December brings a return to normal payment schedules, but not to stability. Rural families face ongoing uncertainty about whether they can maintain benefits under requirements designed without rural realities in mind. Food banks are preparing for potential increases in demand while still recovering from November’s surge. And grocery stores in marginal markets are calculating whether reduced SNAP spending will push them toward closure.

In an article by St. Louis Public Radio, House Minority Leader Ashley Aune, a Kansas City Democrat, called the recommendation to stretch SNAP benefits “insulting” when it was issued during the shutdown. “If you’re looking at how expensive it is to live right now, between tariffs and all of the costs of living rising around us, it’s an absurd proposition,” Aune said.

The question is not whether rural food security systems can handle another crisis like November’s shutdown. The evidence from those 43 days suggests they cannot. The question is whether the systems in place now—with new requirements, reduced capacity, and less federal oversight—can maintain even baseline function.

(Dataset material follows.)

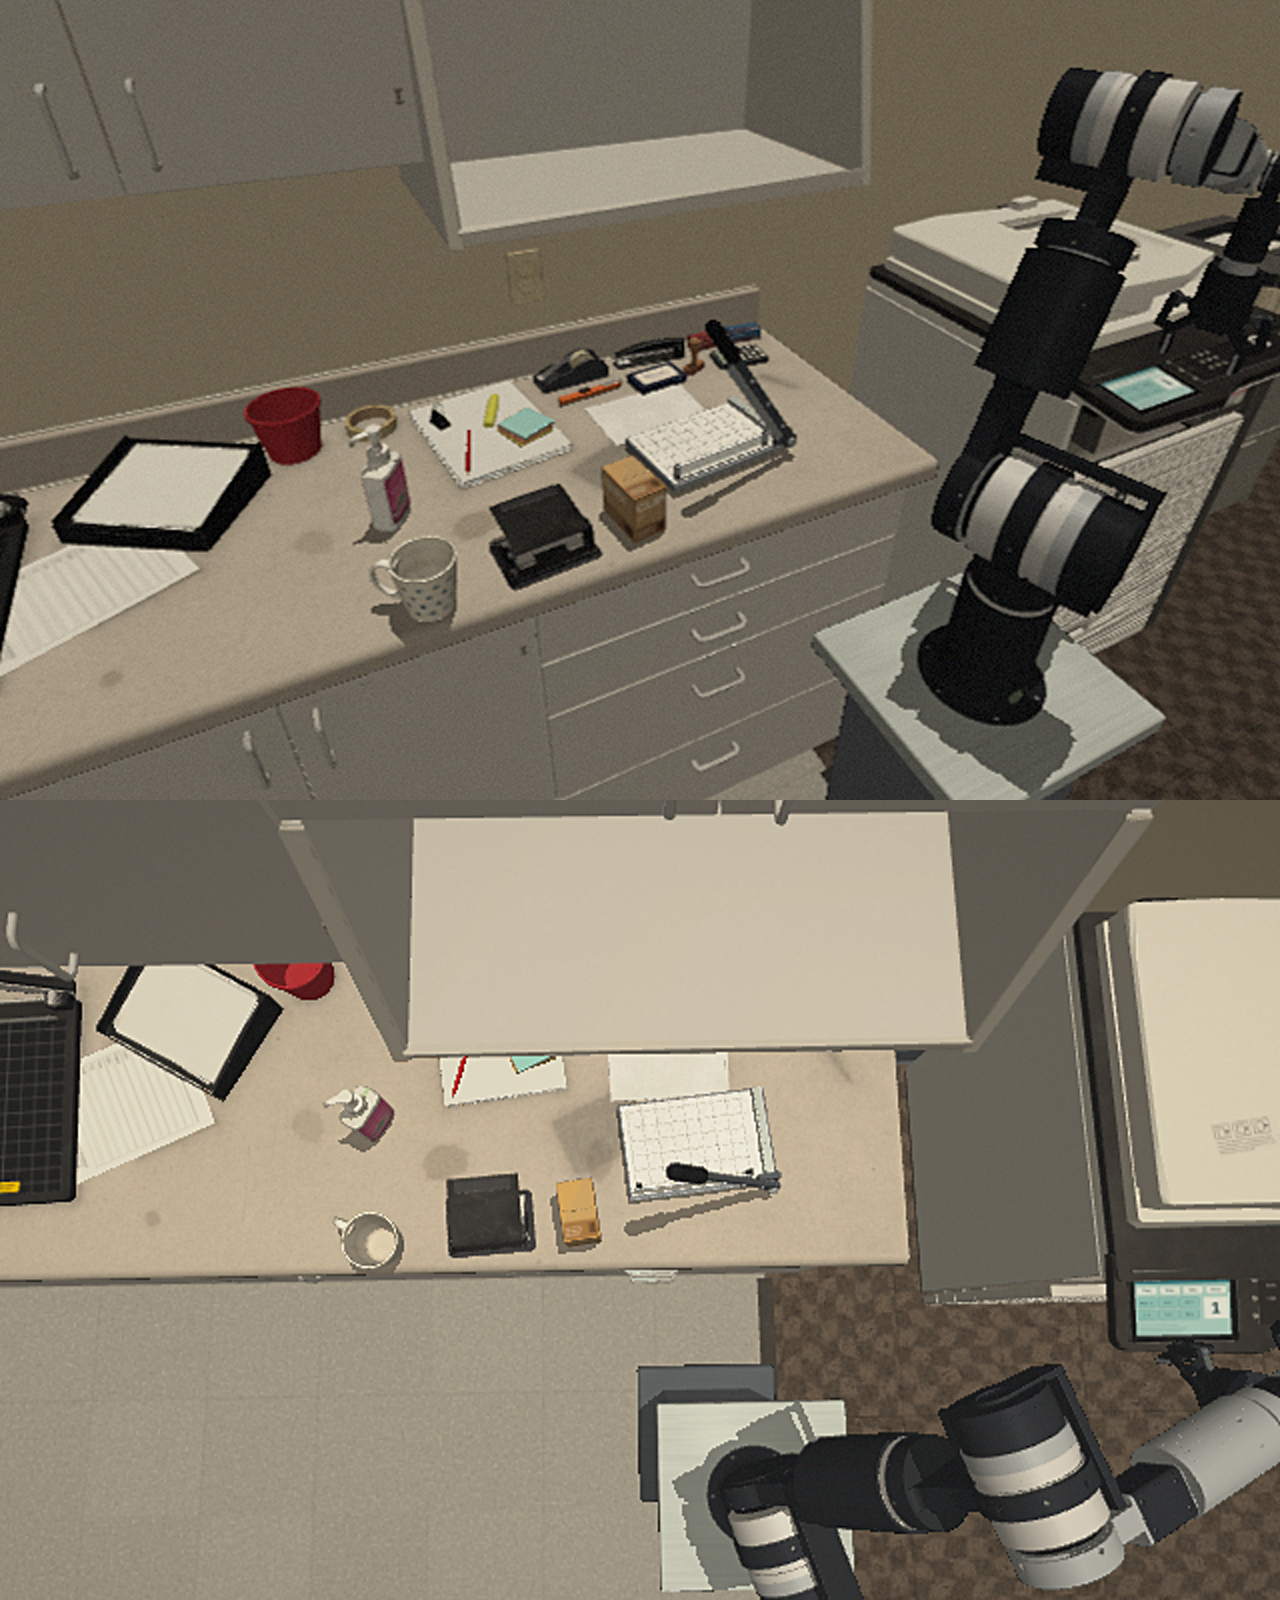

For families in rural Missouri and Kansas, the answer matters every month. It matters when deciding whether to drive 30 miles to document work hours with a caseworker. It matters when calculating whether remaining benefits will stretch to the next payment date. And it matters when the nearest grocery store closes, turning a one-mile drive into a 20-mile round trip.

The safety net has not disappeared. But it has frayed. And rural communities are discovering that when the margin for error shrinks, geography becomes destiny.